What if what some vocal minority advocates say is correct, and they have to carefully weigh every move they make, throughout their whole lives? If living that carefully is incredibly stressful, what percentage chance of it being the lived experience of minorities in tech justifies someone fighting aggressively to make things easier for minorities?
I agree this is a difficult spot to be put in: be quiet (or nice) and nothing changes, or be loud and aggressive so that people are forced to take notice. I don't wish that kind of double-bind on anybody.
In this position, some people seem to find a third alternative: be fierce and yet unflinchingly kind. Make a lot of noise, but be charitable with your opponents so that their good side has the opportunity to come out. People change on their own time. We can't force it.
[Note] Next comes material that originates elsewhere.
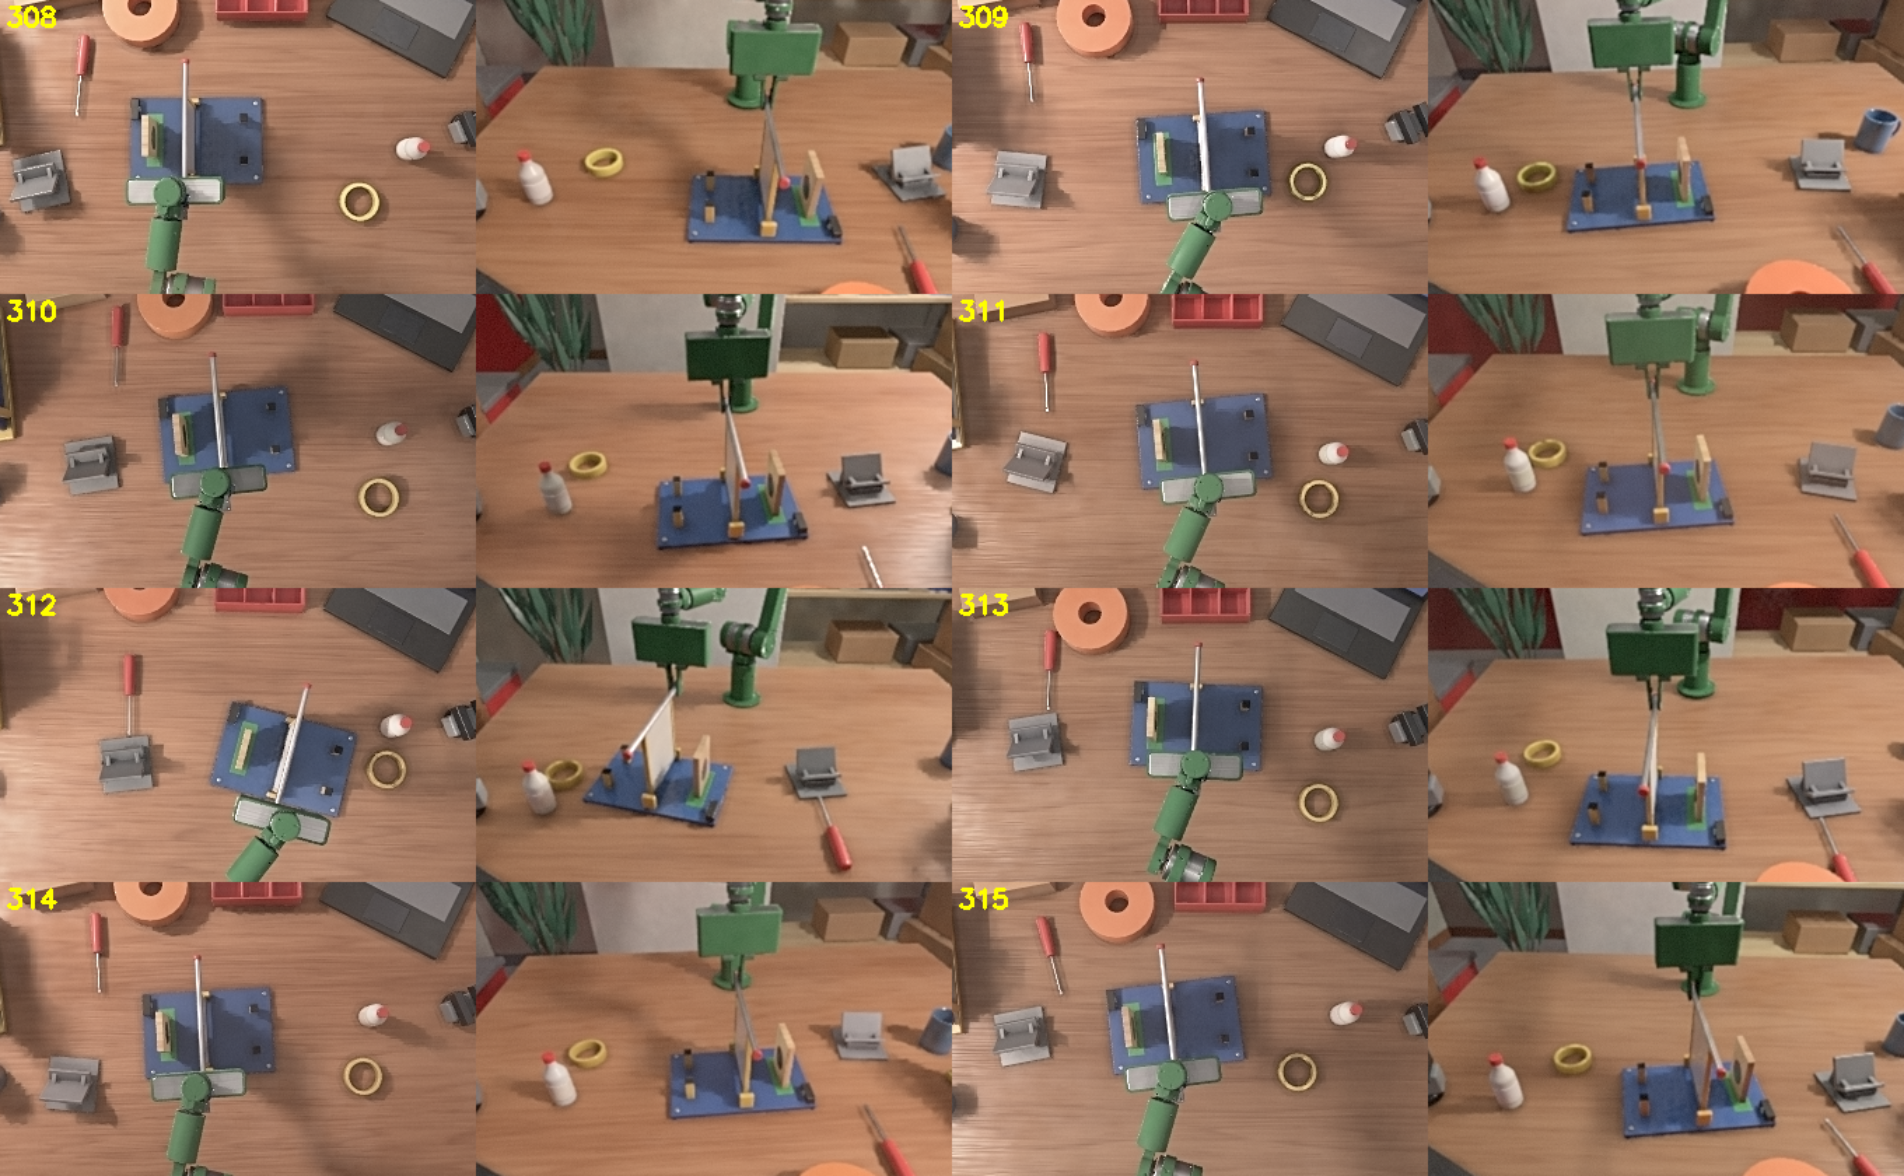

Truth be told, it takes considerable wisdom to pull this off, and it's unfair to expect that of most people. But the alternative is to become increasingly bitter and caustic. That ends up making you feel increasingly self-righteous, but also increasingly isolated (which then feeds the self-righteousness, in a vicious cycle). It doesn't actually help the cause.
She doesn't deserve contempt for falling into that trap. Like all of us, she deserves compassion. But it's okay to point out that her behavior is unhelpful. We, too, should not fall into the double bind of keeping quiet about it versus responding aggressively. We can be kind and firm.
https://twitter.com/timnitGebru/status/1278565265135906816?t...
I just cannot imagine calling someone in your company out like that on a public platform, especially for the crime of not speaking. Both are seniors and that behavior seemed anything but, to me anyway.